Brexit: the Information Commissioner speaks
April 26th, 2016 by Peter Oldham QC in Human Rights and Public Sector Equality Duty, Judicial Control, Liability and LitigationAt the beginning of March this year, I wrote a paper on the legal mechanics of Brexit. (You can find it here if you are interested.) One of the things it discusses is how the UK – or in some cases England and Wales, and (separately) Scotland – would go about retaining or replacing EU-derived law if the UK left the EU.
On 19th April 2016 the Information Commissioner’s Office put out this statement:-
“The UK will continue to need clear and effective data protection laws, whether or not the country remains part of the EU.
The UK has a history of providing legal protection to consumers around their personal data. Our data protection laws precede EU legislation by more than a decade, and go beyond the current requirements set out by the EU, for instance with the power given to the ICO to issue fines. Having clear laws with safeguards in place is more important than ever given the growing digital economy, and is also central to the sharing of data that international trade relies on.”

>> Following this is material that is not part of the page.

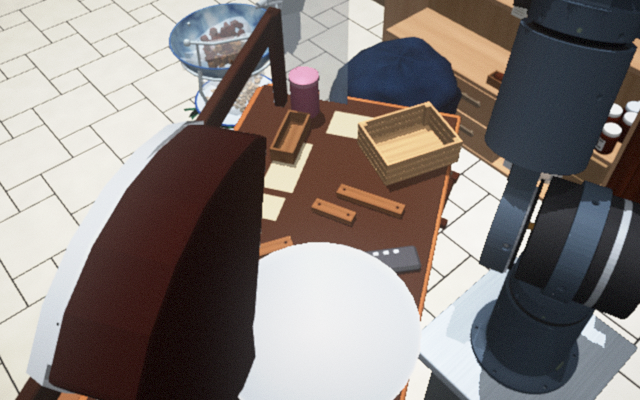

Data protection is an interesting example of how Brexit might affect our law, and throws up the sort of questions which would apply across the legal board in the event of a “leave” vote.
Much of our data protection law, though derived from EU instruments, is embodied in primary legislation, the Data Protection Act 1998 – so that the repeal of section 2 of the European Communities Act 1972 (if that happened) would not in itself result in the repeal of our data protection framework. The same is not true in many other fields, which are governed by statutory instruments made under section 2 of the ECA 1972, rather than primary legislation.
But the DPA is currently to be to understood in the light of EU-derived principles and caselaw. If we left the EU, and kept the DPA, would those principles and the caselaw have grown domestic roots and continue to shape the interpretation of the DPA?
Another question. To what extent would leaving the EU allow the UK to reconsider what sort of data protection regime it wanted? Principles of privacy are separately embodied in Article 8 of the ECHR, which will remain enforceable under the Human Rights Act 1998, regardless of the outcome of the vote on 23rd June. And if a significant information protection gap were left as a result of the re-shaping of our data protection law post-Brexit, common law or equity might step in.
This leaves out of account questions of what (if any) information protection arrangements the EU might be looking for from the UK in bilateral trade and security arrangements. But that is a political question.